June

June
By Patrick McCarthy. Fabricated Rooms. Theatre Works, St Kilda. 26 July – 5 August 2023

June (Caroline Lee) has been silent for over a year.  Now she has decided to speak – to us, the audience.  She asks us to understand.  By the end of the play, we will.  June is an ‘ordinary woman’, middle-aged, in frumpy clothes, hair pulled back in a ponytail.  Married, two children.  Now an isolate who chose silence. 

In this one-woman show, a monologue, Caroline Lee shows yet again her astonishing range.  To take just two recent examples of that range: the manipulative and spooky Witchy Witch in Shhh and the good time gal and Mum, Dot, in Wittenoom.  And yet there is always a distinctive almost ethereal alien feel to Lee’s performances – as if she might be from somewhere else, some other dimension.  That quality pulls us into her characters, makes us pay close attention to them, and here feeds into and amplifies Patrick McCarthy’s text and his character, June. 

One can see why director Emily Tomlins was drawn to this material.  After her own extraordinary performances in the so-called ‘Grief Trilogy’ (at La Mama), June is almost a companion piece.  The Trilogy plays go deeply into their female characters’ tragic losses – each sharply different - and the pain and difficulty they have of even articulating them.  Each time in those plays the women’s stories are told unwillingly, not even fully understood, to strangers, met by chance, at random.  Here, we are the strangers. 

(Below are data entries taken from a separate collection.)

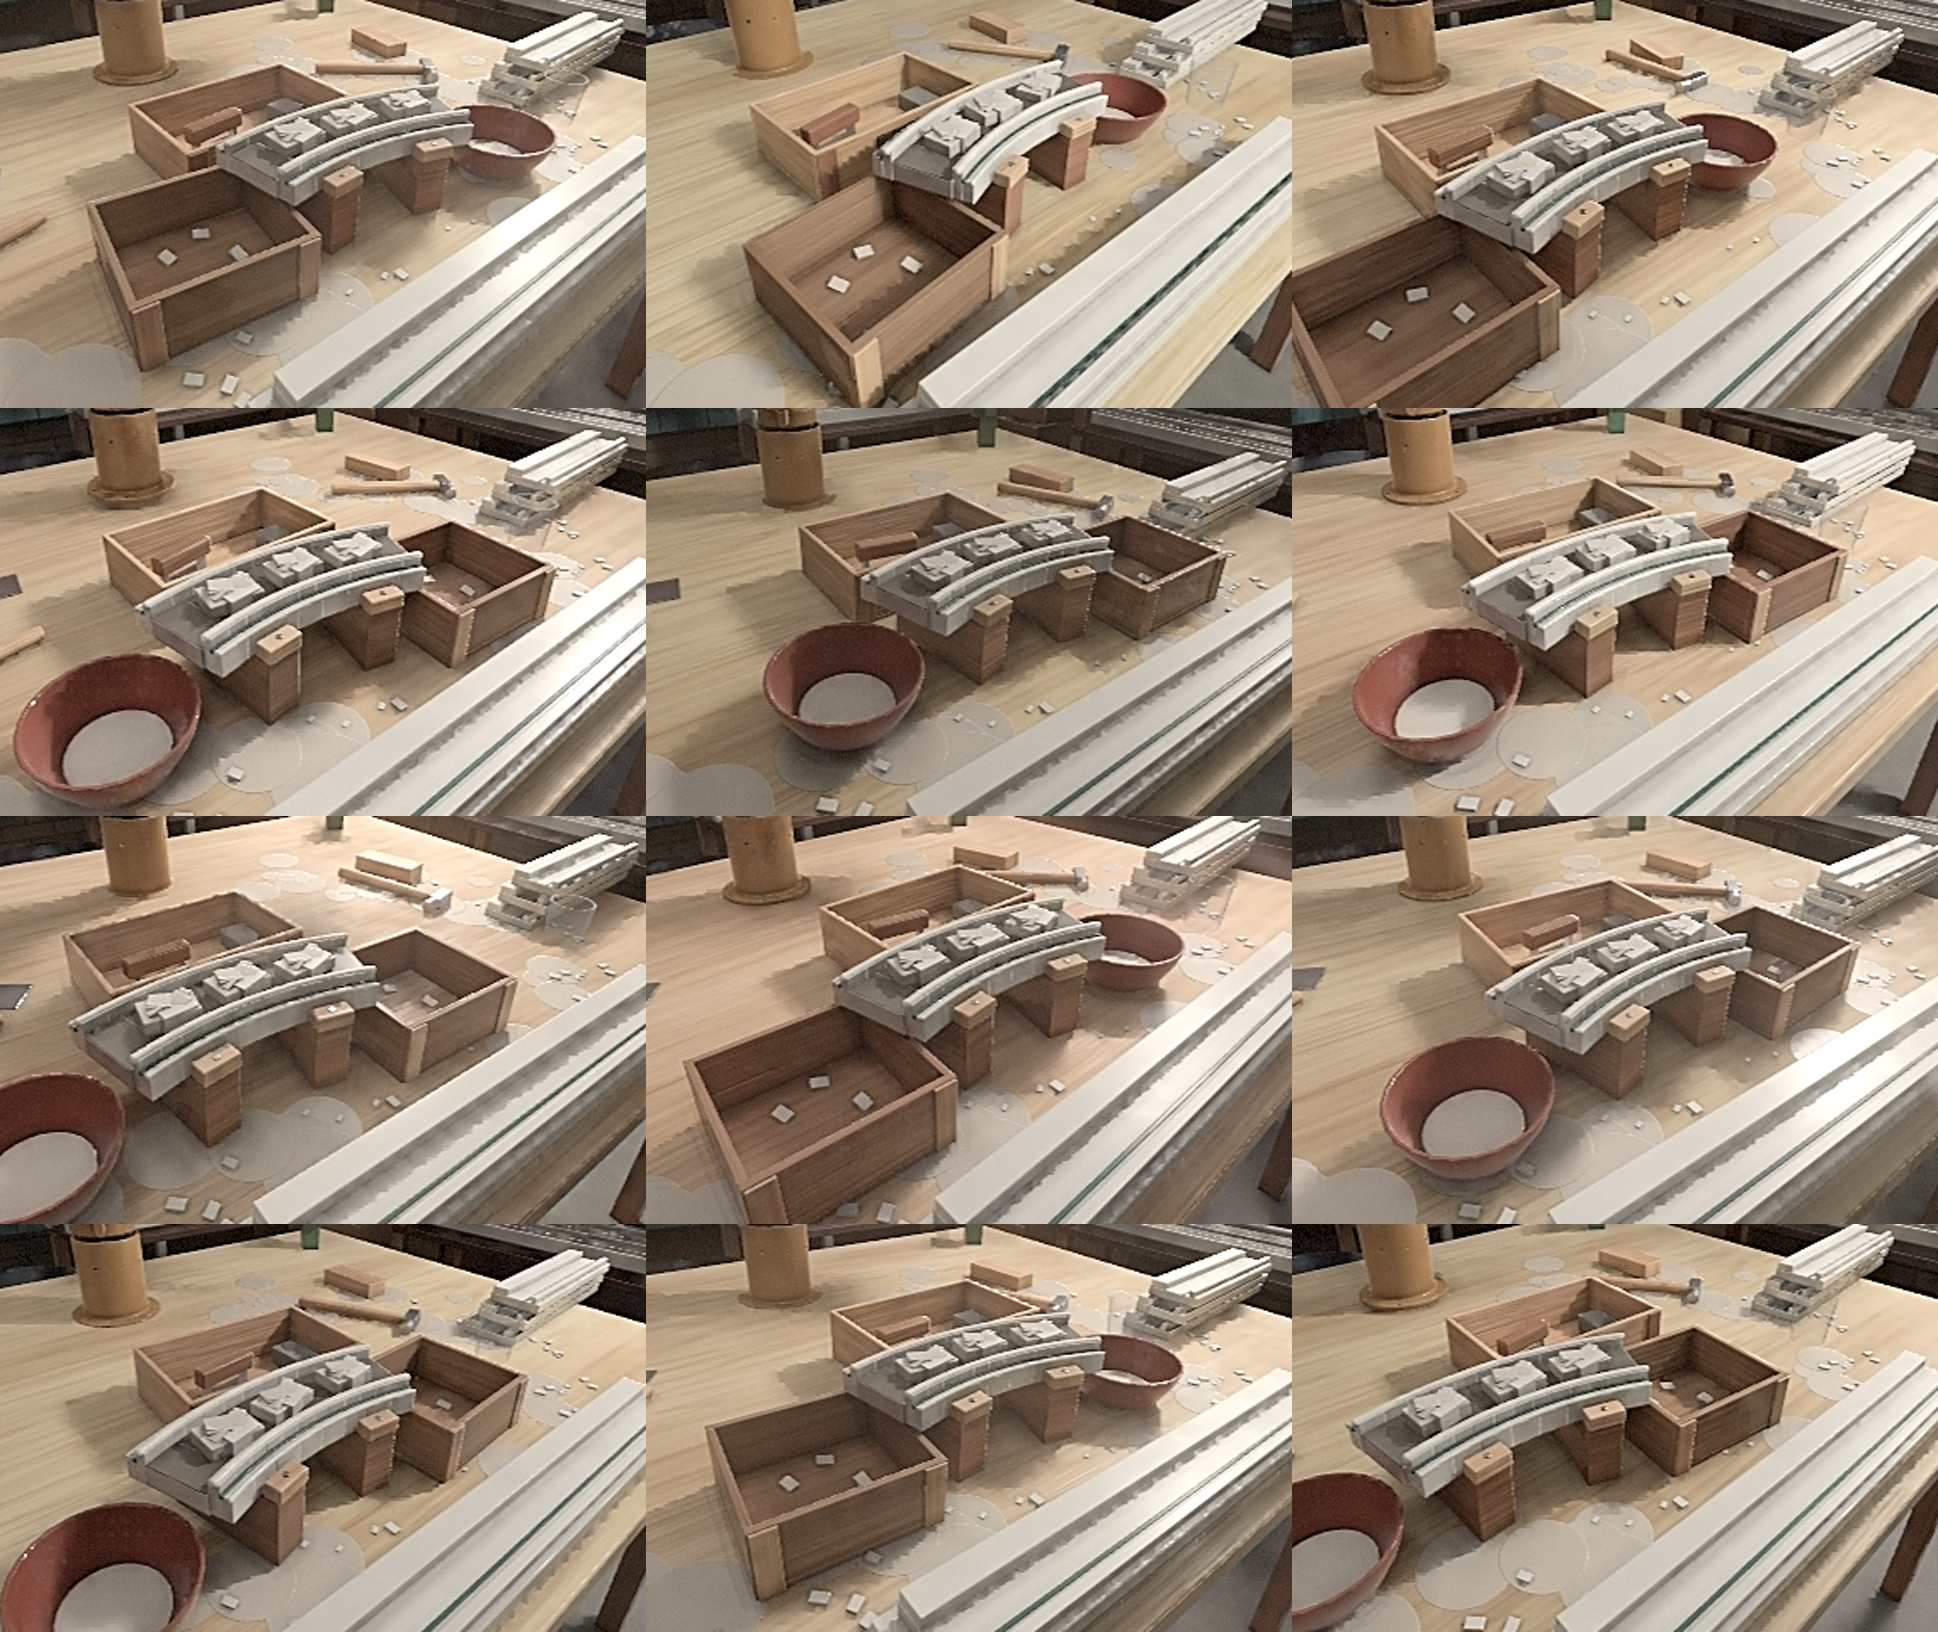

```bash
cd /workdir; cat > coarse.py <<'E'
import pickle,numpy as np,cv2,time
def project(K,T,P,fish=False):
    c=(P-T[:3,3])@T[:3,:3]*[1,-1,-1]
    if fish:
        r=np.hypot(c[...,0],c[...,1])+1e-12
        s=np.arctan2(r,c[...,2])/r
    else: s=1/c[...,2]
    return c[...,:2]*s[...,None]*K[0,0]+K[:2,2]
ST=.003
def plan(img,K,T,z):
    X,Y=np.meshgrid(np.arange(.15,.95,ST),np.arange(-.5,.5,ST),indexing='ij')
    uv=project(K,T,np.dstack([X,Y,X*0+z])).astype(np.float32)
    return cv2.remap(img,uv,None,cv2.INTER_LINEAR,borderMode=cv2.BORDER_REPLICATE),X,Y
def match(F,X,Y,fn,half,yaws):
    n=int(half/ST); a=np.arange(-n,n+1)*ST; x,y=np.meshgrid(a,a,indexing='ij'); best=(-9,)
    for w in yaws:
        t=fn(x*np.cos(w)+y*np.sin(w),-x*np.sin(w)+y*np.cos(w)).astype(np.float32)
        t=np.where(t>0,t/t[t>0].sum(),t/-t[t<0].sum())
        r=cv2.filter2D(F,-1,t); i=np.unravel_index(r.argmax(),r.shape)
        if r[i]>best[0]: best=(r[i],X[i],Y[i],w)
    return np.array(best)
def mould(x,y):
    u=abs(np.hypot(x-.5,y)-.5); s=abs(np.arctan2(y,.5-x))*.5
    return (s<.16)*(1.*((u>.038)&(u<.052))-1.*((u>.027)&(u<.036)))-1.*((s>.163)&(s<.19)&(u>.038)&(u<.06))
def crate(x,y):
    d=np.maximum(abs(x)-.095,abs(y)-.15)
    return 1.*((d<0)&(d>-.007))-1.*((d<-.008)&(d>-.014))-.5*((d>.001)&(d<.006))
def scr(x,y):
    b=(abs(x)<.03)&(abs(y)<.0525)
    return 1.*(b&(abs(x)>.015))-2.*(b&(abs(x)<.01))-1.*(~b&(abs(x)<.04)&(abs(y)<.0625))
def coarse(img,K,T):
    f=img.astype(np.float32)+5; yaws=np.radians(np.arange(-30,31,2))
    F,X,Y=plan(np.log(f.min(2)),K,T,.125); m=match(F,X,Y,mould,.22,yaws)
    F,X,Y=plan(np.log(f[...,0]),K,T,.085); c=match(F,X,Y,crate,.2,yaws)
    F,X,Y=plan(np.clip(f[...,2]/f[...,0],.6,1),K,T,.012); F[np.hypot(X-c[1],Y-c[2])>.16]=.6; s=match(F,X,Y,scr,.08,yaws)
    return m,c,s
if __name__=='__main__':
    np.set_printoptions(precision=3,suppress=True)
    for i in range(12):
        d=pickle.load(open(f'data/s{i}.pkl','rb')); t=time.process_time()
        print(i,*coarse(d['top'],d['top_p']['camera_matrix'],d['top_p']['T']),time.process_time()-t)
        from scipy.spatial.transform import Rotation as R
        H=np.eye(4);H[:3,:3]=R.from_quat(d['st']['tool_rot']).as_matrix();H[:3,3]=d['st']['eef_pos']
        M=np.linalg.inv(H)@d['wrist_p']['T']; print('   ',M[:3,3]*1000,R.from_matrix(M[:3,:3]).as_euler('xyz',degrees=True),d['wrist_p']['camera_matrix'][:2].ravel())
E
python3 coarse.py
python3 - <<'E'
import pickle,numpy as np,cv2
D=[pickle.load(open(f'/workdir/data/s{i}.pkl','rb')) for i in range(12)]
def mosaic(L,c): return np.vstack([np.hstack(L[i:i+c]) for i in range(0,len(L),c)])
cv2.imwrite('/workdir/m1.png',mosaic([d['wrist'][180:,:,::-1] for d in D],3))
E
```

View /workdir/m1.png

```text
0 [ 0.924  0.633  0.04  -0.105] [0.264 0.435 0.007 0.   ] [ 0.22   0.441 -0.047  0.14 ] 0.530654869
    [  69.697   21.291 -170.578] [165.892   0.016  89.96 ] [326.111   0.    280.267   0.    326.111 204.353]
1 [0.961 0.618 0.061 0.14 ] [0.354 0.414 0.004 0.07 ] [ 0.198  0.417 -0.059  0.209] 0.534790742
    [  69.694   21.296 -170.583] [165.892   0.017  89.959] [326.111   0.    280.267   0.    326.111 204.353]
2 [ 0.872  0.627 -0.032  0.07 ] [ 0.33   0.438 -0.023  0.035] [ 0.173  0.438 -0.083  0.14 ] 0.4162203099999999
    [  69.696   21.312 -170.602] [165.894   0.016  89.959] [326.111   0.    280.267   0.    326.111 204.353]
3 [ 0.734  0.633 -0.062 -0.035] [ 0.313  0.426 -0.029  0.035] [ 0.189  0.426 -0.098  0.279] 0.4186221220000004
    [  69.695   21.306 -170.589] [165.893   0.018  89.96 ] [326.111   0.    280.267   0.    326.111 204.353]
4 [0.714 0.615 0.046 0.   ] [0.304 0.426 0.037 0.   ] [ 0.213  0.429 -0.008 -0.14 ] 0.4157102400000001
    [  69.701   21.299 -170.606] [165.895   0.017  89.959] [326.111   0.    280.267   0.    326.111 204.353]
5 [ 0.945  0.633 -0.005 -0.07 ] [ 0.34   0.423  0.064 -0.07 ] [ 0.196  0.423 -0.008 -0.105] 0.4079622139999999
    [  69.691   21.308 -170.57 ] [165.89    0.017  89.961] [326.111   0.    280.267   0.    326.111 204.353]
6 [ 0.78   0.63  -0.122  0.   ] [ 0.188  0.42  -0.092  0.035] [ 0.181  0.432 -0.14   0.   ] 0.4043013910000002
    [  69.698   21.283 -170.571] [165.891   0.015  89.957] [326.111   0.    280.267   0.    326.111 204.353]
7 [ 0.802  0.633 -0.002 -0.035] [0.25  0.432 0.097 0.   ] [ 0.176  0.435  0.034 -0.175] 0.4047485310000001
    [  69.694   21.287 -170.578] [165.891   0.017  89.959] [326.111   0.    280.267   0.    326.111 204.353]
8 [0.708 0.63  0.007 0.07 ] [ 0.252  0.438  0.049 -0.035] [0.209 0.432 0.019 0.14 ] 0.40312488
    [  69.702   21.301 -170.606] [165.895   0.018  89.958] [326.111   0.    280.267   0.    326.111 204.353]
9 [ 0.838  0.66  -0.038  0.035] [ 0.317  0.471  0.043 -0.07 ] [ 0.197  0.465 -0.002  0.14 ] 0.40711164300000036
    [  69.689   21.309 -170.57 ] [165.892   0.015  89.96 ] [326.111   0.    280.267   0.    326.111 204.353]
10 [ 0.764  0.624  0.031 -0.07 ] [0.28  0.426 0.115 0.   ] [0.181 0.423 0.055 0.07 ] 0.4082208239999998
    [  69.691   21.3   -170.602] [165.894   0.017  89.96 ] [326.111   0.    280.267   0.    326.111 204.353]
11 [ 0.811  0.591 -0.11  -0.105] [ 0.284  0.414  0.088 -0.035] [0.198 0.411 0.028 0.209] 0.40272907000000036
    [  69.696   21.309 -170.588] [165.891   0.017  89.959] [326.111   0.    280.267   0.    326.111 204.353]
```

June tells us a story, a story of a woman already alienated, already questioning the usefulness of talking, already doubting her everyday reality – until a decisive act leaves her – by choice - isolated, ambivalent and understanding her everyday reality in new ways – that make her not happy, not sad, just… outside.  

The text is often poetic – although Lee makes it sound completely natural. The risk there is of the tale drifting into abstraction, into the general observation, but it has also vivid images that demonstrate the power of the specific in this kind of storytelling, while never descending into banality. 

For me these images, created in our minds, are the powerful elements in the piece – as well as a truly beautiful and moving sequence in which June dances without words.  The movements are simple, but they suggest a defiance of sadness in a way that is doubly sad.

The Theatre Works space may not be the ideal venue for this intimate, confessional text, but Tomlins and her lighting designer Lisa Mibus make very good use of it.  Mibus’ lighting is intricate, constantly changing, but in sync with the text as is Tomlins’ blocking.  At times Lee is way upstage, almost disappearing in gloom as June picks over the past, or she is picked out in sudden side lighting only of her face.  At other times, June comes forward, right downstage, into brighter light to confide in us directly with an insight or reassurance.  It’s extraordinary how we are relieved when this happens – because we felt we may have lost her.

Although Lee uses designer Zoe Rouse’ three white platforms, they do seem there more to break up the deep space bordered by floor to ceiling curtains and a flower bed rather than serving the text and performance.  But at Theatre Works, it is a big empty space and there is just one performer, so… 

I saw June on its second night.  There were ten people in the audience, including the director.  I can only guess a tale of a woman’s grief and silence are not a draw in these times.  Okay, June is not a feel-good show.  It’s not robust Aussie humour.  Its humour is dry and ironic.  But McCarthy’s text is evocative and insightful, and Caroline Lee’s performance is modulated, nuanced, exquisitely detailed and truthful.  Her varied pace, the light and shade in her delivery, and her use of silence all show her years of experience.  This fine show deserves an audience.  Go see it, please.